Apple are well-known for their cart-before-horse tactics; they will release a gadget and everyone will be wondering, what else can this gadget do apart from ABC. That is what happened to the iPhone before the App Store was launched. Before the App Store, the iPhone was just another smart phone, after the App Store, the iPhone is now a tool that has innumerable uses. This is the feeling going around with the iPad as Apple pumps more and more iPads into the market. There is an underlying feeling that there is more to the iPad than perhaps Apple are letting on.
This anticipation may be satisfied somewhat come Thursday when Apple make their big education announcement at the Guggenheim Museum. Many pundits who have been tracking iPad sales have noted that a lot of those gadgets have been targeted at education institutions with many thinking this counter-intuitive owing to the absence of any significant education material for the iPad. But this may all change on Thursday as Apple are expected to announce partnerships with major textbook makers and unveil a raft of digital textbooks for the American education sector.

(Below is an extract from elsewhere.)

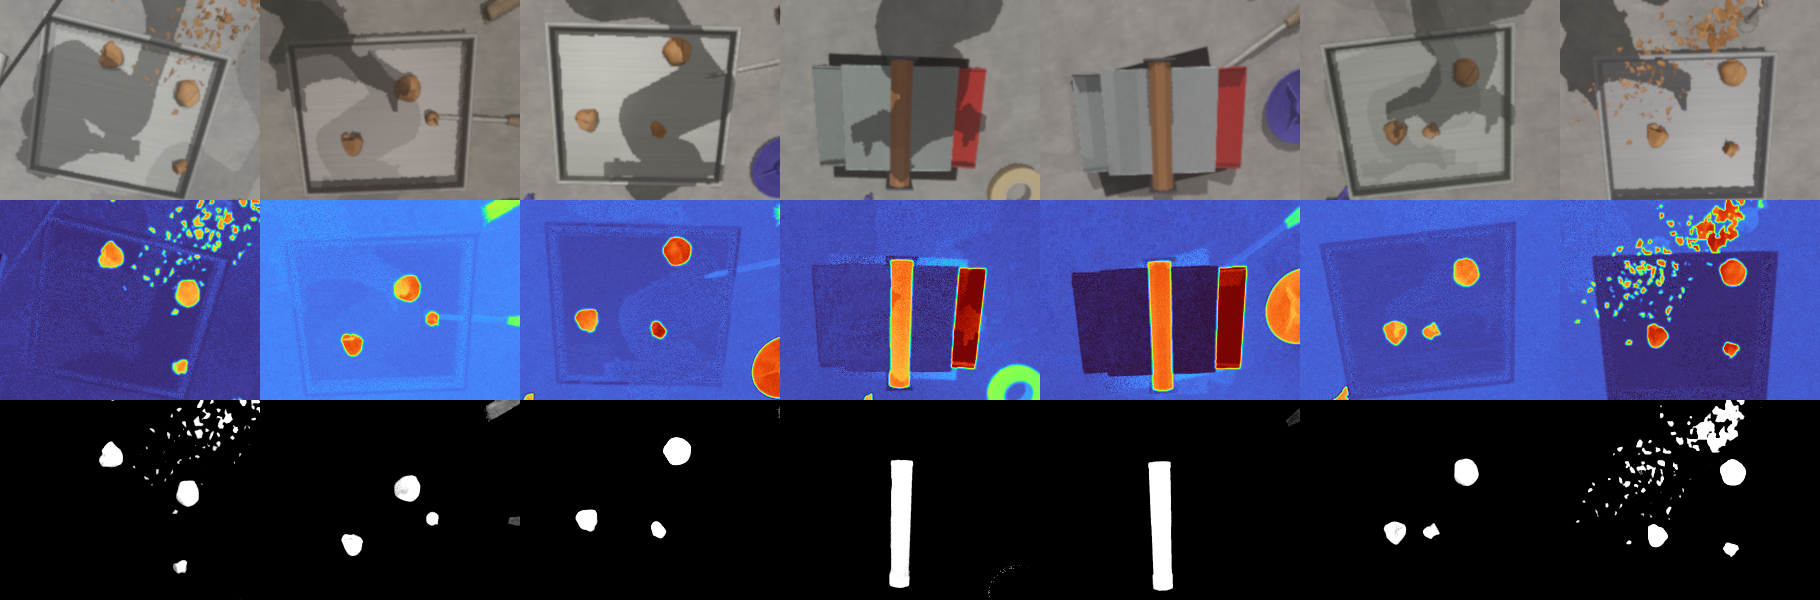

Of course the big concern is what this announcement, if it be so, will mean for the textbook market that is mostly dominated by hard copy textbooks and recycling in education institutions. The print industry has also been taking a beating from cheaper and faster-to-deploy ebooks and a consummate confusion of whether to ditch the print books altogether and embrace digital printing or to stick to their guns and try to wrest more control from the lords of digital selling such as Amazon and now Apple. One thing is certain though, if Apple jump into the textbook space, there will be a lot of shaking up going on as it may mean the age of the print textbooks may be coming to a close.